Large 211118 window 02戦前の列車で一般的だった窓。全開できるものも多かった(2017年10月、中島洋平撮影)。

 確かに窓が大きく開いたなら助かった人もいたでしょう。しかし無理に窓から逃げずとも、非常用ドアコックを操作すればドアを開けて逃げることは可能でした。ところが当時、非常用ドアコックの設置は義務ではなく、設置されていたとしても、その位置や操作方法は全く周知されていませんでした。

 事故後、非常用ドアコックの設置は義務化され、設置位置や使用方法の表示がされるようになりましたが、これは京王線での事件にも通じる教訓があるように思えます。

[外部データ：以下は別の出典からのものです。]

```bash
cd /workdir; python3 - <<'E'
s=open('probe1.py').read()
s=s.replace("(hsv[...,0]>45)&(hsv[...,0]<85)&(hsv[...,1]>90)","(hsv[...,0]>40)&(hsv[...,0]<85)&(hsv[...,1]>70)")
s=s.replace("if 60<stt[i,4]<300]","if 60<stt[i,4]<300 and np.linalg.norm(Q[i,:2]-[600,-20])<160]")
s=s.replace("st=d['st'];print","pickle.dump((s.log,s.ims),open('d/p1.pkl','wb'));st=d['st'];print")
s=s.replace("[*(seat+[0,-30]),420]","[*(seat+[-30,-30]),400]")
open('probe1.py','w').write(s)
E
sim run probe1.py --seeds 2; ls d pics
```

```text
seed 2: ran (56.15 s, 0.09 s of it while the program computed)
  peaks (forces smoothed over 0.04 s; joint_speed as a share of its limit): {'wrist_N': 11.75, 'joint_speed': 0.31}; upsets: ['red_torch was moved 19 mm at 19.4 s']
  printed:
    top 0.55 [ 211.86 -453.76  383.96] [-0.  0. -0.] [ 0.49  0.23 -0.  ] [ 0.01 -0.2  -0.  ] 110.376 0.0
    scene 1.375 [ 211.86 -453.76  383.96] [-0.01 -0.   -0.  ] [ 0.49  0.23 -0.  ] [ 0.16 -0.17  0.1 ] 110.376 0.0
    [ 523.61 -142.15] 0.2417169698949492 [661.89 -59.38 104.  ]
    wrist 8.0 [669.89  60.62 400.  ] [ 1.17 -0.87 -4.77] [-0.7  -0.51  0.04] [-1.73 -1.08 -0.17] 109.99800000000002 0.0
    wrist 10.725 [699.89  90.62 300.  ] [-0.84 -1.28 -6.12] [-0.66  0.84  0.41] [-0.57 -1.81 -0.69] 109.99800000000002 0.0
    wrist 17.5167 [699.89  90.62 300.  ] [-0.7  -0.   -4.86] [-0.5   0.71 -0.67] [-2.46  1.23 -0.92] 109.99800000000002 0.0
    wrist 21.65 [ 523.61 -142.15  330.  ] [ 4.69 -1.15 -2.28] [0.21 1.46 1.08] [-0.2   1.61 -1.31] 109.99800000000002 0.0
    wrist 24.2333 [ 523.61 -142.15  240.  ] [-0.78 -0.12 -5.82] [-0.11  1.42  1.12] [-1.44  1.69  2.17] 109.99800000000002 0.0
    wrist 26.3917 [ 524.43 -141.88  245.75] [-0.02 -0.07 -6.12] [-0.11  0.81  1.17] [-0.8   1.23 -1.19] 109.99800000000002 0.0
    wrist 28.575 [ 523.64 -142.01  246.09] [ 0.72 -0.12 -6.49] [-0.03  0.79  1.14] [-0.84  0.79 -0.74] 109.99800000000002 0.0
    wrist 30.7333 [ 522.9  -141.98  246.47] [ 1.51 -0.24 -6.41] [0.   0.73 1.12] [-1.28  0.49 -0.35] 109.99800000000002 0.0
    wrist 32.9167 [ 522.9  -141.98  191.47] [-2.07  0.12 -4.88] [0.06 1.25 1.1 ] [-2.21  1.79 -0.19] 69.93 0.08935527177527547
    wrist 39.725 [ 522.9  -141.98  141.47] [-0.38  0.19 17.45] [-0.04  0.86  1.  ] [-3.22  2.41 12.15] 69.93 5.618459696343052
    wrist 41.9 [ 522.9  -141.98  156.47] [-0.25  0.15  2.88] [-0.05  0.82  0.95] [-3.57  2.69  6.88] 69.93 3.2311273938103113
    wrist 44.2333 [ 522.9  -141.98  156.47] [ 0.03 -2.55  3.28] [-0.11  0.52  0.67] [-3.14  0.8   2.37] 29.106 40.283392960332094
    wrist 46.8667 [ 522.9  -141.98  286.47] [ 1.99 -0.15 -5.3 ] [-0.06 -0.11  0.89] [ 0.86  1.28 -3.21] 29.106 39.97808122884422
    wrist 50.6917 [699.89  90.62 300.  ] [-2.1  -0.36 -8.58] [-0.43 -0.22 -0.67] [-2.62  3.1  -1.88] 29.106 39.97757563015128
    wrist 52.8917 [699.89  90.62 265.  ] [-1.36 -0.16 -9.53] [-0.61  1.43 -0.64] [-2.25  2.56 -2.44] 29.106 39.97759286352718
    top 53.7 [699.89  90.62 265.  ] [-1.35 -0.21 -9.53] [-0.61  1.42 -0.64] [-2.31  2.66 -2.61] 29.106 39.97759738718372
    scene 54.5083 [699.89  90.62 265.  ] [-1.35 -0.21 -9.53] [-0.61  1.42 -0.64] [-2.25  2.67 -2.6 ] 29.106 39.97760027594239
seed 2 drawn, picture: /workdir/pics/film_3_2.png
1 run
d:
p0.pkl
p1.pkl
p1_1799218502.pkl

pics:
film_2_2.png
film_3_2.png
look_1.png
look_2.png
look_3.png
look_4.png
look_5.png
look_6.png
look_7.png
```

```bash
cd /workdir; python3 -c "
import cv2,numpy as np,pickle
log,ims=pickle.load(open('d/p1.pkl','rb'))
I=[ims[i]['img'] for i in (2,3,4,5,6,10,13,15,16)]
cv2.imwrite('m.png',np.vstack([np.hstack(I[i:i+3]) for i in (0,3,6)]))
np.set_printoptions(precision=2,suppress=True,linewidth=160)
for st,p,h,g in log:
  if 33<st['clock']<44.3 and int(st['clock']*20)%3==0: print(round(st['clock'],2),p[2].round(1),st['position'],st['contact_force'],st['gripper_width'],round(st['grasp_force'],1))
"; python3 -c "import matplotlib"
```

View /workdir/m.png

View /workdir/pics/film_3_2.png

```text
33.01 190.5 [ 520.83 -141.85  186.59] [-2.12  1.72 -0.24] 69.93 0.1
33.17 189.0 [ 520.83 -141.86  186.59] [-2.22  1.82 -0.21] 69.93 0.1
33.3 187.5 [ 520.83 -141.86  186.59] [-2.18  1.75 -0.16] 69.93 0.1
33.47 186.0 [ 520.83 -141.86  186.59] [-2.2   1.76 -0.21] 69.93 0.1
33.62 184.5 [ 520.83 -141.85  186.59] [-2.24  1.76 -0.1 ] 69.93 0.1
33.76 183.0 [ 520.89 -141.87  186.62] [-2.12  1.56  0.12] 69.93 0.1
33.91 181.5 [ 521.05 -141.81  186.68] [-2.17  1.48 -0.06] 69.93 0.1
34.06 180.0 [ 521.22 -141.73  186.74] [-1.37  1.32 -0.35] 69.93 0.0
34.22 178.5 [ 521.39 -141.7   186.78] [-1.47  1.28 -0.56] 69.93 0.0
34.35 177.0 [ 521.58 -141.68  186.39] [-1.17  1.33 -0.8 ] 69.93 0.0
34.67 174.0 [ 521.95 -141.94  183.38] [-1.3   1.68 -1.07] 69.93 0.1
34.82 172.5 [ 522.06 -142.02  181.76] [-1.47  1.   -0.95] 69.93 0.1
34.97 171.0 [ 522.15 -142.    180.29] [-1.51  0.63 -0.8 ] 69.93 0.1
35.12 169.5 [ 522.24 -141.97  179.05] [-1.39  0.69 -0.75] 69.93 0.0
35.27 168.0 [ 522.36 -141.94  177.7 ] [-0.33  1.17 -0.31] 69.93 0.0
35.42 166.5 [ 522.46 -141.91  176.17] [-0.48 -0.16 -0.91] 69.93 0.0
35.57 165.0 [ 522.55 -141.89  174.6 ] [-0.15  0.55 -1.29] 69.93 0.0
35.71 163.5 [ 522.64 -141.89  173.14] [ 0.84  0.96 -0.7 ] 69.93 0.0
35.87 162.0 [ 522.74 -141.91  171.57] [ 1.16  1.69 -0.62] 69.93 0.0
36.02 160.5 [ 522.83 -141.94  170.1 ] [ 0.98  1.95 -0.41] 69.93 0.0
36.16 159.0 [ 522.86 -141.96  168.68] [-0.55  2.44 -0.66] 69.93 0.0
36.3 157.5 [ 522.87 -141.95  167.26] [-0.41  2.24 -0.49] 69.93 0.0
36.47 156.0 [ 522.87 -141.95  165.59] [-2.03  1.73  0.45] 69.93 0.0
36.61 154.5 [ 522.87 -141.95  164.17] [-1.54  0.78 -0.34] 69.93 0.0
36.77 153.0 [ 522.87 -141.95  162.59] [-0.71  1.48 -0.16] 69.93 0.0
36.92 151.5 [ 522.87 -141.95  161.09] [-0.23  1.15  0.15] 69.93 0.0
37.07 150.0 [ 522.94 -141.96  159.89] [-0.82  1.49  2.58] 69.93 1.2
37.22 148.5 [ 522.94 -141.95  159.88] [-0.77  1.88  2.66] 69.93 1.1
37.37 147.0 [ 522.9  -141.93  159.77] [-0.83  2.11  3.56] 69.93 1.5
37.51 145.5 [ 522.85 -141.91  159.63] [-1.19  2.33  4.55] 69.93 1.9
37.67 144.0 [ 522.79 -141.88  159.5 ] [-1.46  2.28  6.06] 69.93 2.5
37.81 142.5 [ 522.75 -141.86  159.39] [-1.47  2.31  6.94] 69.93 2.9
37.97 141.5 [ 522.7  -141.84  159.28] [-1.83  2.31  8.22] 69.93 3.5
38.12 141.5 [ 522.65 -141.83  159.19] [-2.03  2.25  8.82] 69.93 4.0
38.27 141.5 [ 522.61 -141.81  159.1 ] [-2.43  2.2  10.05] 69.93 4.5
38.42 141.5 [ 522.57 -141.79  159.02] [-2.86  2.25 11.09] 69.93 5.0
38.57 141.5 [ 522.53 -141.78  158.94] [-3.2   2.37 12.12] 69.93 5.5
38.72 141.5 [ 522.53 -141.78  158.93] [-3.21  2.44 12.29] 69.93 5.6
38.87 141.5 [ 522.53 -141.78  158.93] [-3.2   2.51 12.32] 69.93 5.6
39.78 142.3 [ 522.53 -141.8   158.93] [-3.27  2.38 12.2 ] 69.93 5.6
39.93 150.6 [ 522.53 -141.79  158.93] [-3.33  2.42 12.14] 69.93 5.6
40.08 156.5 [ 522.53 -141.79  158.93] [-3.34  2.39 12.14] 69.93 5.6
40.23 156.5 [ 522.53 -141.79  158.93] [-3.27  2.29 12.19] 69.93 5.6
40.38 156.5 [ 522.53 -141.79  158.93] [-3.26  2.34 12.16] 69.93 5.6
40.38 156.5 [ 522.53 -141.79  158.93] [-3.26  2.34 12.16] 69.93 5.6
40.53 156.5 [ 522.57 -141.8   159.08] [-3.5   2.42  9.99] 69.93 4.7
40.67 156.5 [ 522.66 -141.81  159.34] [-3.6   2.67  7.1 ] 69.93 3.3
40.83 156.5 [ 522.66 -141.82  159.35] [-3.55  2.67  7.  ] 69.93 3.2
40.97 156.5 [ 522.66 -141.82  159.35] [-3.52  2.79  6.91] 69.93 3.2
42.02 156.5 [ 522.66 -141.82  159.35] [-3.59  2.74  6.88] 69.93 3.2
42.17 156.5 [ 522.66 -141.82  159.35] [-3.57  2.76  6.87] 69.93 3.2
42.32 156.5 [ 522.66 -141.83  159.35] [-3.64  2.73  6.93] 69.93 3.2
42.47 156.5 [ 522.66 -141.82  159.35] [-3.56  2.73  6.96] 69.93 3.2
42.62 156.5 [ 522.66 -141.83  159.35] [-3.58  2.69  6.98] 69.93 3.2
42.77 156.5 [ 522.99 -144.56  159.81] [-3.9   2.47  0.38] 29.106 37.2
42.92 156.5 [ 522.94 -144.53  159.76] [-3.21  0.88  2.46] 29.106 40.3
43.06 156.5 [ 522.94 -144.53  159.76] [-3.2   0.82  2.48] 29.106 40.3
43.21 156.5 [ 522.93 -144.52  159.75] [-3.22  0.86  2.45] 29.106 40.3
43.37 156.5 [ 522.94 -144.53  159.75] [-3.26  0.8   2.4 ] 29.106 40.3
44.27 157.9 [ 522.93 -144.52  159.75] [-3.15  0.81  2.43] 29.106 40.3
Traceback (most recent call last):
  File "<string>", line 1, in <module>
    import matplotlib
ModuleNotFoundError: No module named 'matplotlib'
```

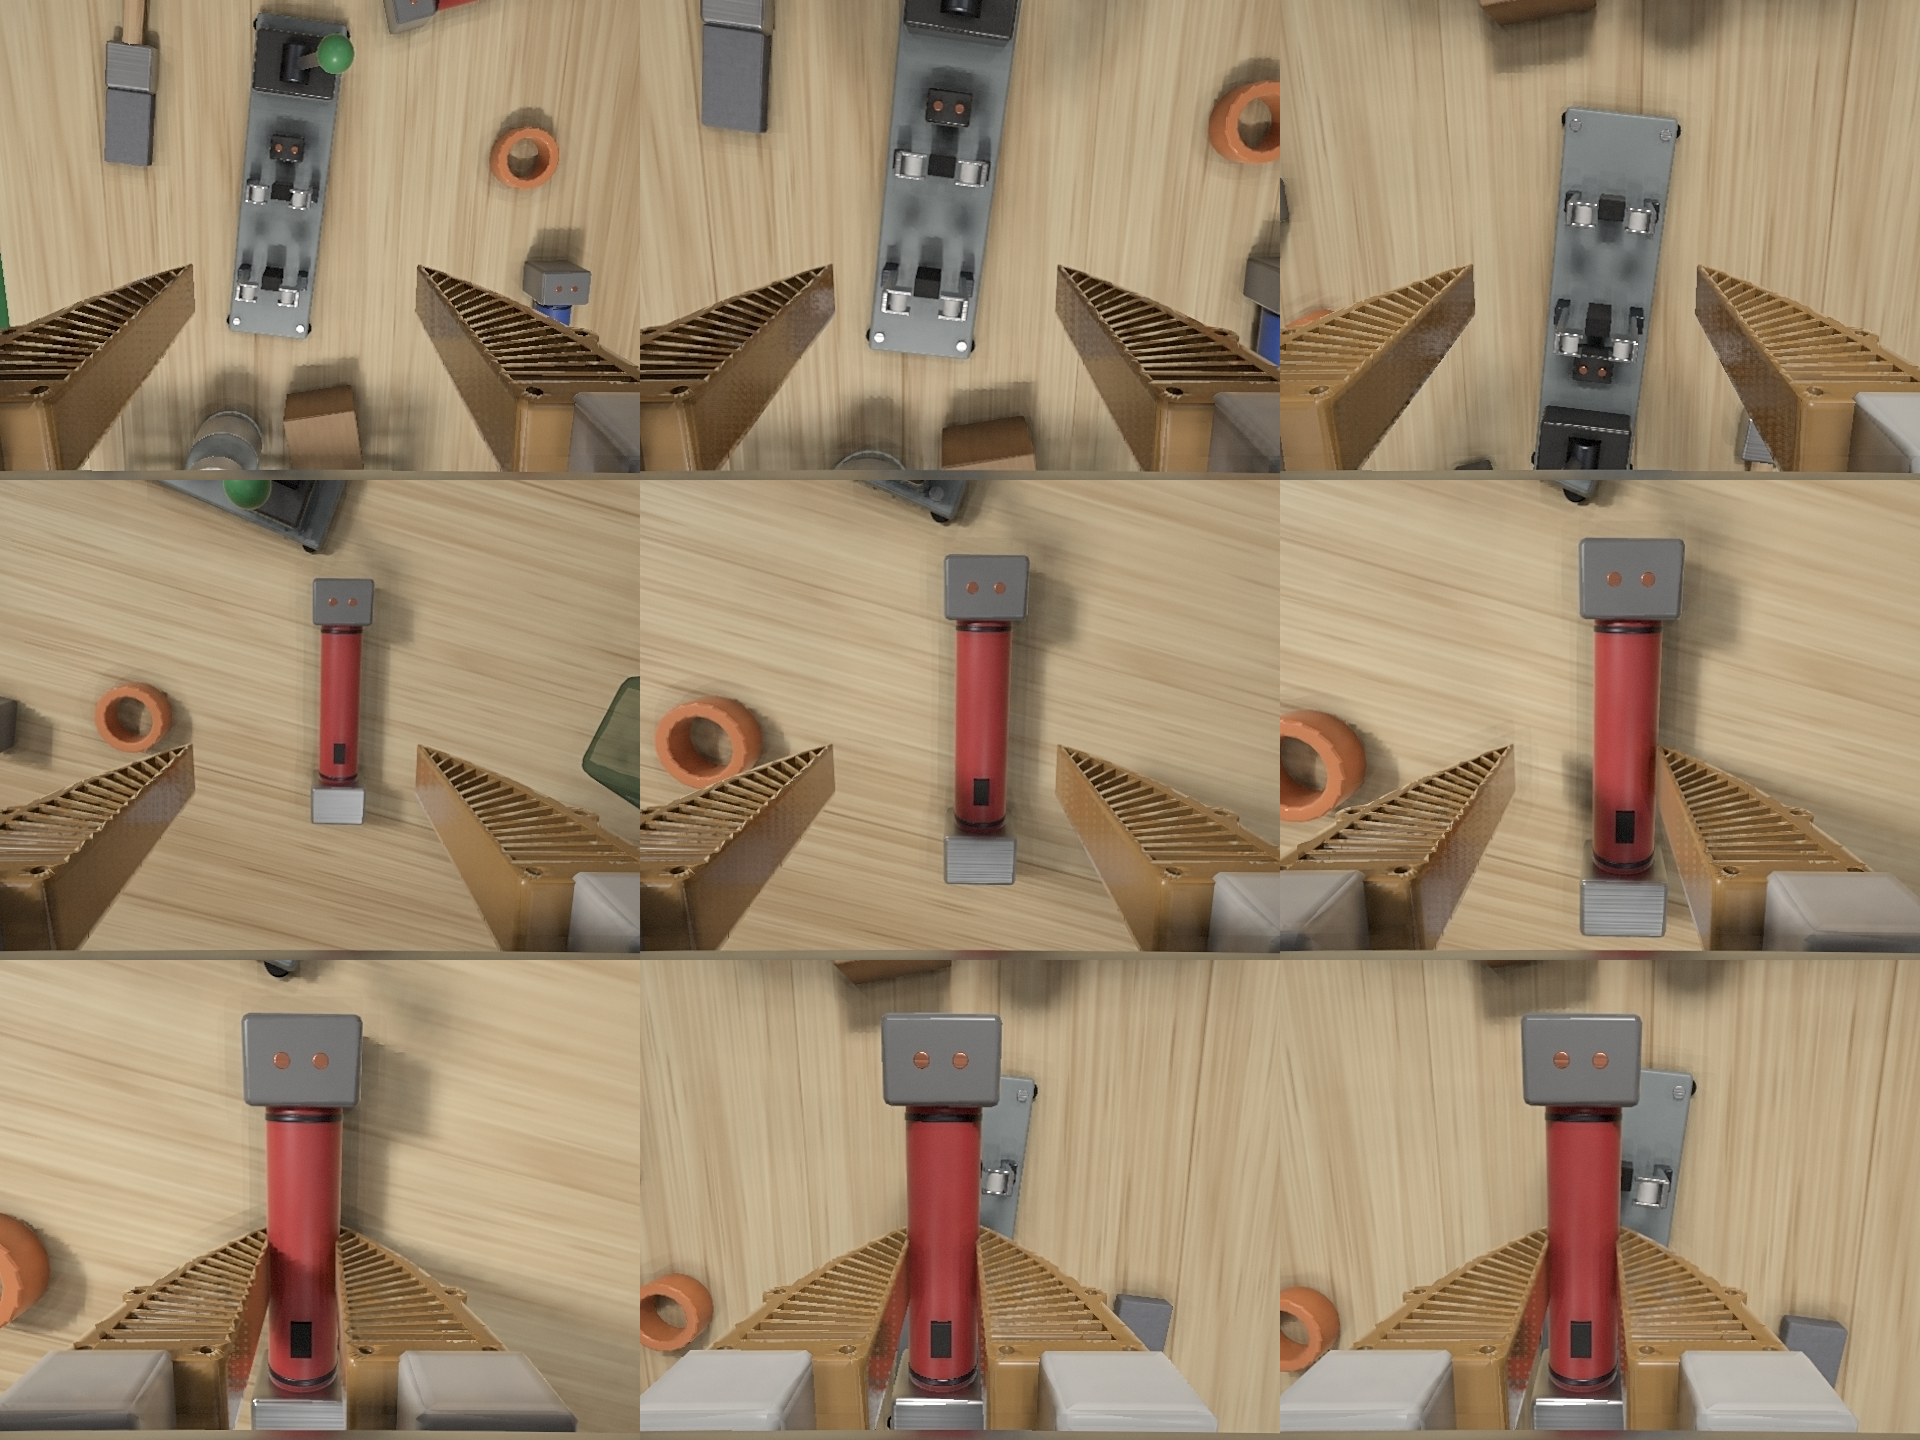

 今回でいえば、窓を脱出口として活用する方策を考えるのではなく、ホームドアと車両のドアがずれた場合でも確実に脱出できるようにすることが重要です。そのためにはホームドアに必ず脱出口を設置するとともに、その操作方法をある程度統一し、乗客に周知する必要があるでしょう。

 ただひとつ付け加えておかなければならないのは、非常時に車内に留まる(あるいはドアが開くのを待つ)よりも窓から逃げた方が、命が助かる可能性が高いのであれば、窓から脱出することも選択肢のひとつであるということです。多様なケースを想定した対策が求められます。